複数の死者を出した六代目山口組(司忍組長)と神戸山口組(井上邦雄組長)の対立が続き、依然として出口の見えない状況の中、創立105年という山口組の歴史上、前例のない事態に突入した。1月7日、両組織の特定抗争指定が官報で公示され、効力が発生。午前10時半には多くのマスコミを前に、兵庫県警の係官が六代目山口組総本部の各所に、立入禁止の標章を貼り付けた。また、集まった報道陣約30人に対し、捜査員が身元確認や所持品検査、さらにはボディーチェックを行うなど、厳重な警戒を敷いたのだ。

「マスコミの中に怪しい人物が紛れとって、この“大役”に水でも差されようものなら、警察の面子丸潰れやからな。特に、兵庫県内では抗争事件が相次いだし、ナーバスになっとったんやろ」(ベテラン記者)

 六代目山口組直参の野元信孝・三代目岸本組組長(兵庫神戸)の立ち会いで、すでに貼られていた「使用制限」の標章が、「特定抗争指定暴力団等として指定されており、この事務所に立ち入り、又はとどまることは禁止」などと書かれた標章に貼り替えられた。

 神戸山口組本部でも同様に標章の貼り替えが行われ、兵庫県内では「警戒区域」に設定された神戸市、尼崎市、姫路市、淡路市にある計28カ所の組事務所が立入禁止となったのである。

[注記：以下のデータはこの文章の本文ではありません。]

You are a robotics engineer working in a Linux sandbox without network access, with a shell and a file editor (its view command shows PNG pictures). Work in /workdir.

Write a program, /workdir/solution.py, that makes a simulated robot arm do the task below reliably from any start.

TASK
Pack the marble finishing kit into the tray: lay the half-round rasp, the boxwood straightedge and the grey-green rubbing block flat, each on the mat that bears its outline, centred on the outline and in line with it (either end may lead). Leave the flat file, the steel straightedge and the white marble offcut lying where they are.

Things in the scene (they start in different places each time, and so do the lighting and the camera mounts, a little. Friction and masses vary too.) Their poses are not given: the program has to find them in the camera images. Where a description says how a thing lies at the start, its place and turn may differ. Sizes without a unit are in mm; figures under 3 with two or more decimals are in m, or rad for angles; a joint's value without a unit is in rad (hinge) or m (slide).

 さらに、大阪市、豊中市が警戒区域となった大阪では、ミナミのど真ん中にある神戸山口組傘下の有力組織・二代目宅見組(入江禎組長)本部で、ジュラルミン製の盾を手にした機動隊員が警戒に当たり、午前10時ごろ、大阪府警の捜査員が組員を立ち会わせて玄関などに標章を貼って、建物内にいた組員も退去させた。府警は捜査員や機動隊員ら約580人を動員し、44カ所を立入禁止としたのだ。

 他に警戒区域に定められたのは、愛知県名古屋市、三重県桑名市、岐阜市、京都市の計10市で、当代、最高幹部らの自宅も警戒区域内にある。

「名古屋市には三代目弘道会(竹内照明会長)の本部があるのと同時に、司六代目の自宅とされる場所も位置する。桑名市は髙山清司若頭の自宅、神戸市は神戸側・井上組長の自宅、豊中市は入江副組長の自宅が含まれており、多数の組員が集まれなくなるなど、著しく行動を制限されることになる」(山口組ウオッチャー)

 しかし、すでに六代目側では拠点を別の市に移したという情報もあり、今後は警戒区域外での動向も注視されることになりそうだ。

 一方、特定抗争指定の効力が発生する直前、神戸山口組側に“異変”が起きていた。直系組織である二代目誠会が解散するという噂が広まったのである。

「年末、神戸山口組の最高幹部に解散の意向が伝えられ、年明けには連絡が取れなくなったらしい。神戸山口組舎弟である安岡俊蔵会長、直参で誠会ナンバー2の柴崎勝若頭は引退し、カタギになるそうだ。誠会は東京に本拠を置いているから、警視庁に解散、引退の旨を伝えたと聞く」(関東の組織関係者)

 安岡舎弟は、司六代目体制の平成23年に除籍処分を受けた川口和慶会長の三代目小車誠会で特別相談役などを務めたが、組織の解散に伴い引退。山口組が分裂した平成27年、神戸山口組に参画し、現場復帰した。平成30年には安岡舎弟を支え続けた柴崎若頭が、兼任で神戸山口組直参に昇格。体調不良が続いた安岡舎弟に代わって定例会に出席するなど、2人の強固な関係が見て取れた。

 そんな中、昨年12月には舎弟頭補佐だった太田守正・元太田興業組長が引退と解散を表明しており、今回の誠会の件で神戸山口組の足並みが急速に乱れ始めているようにも思われた。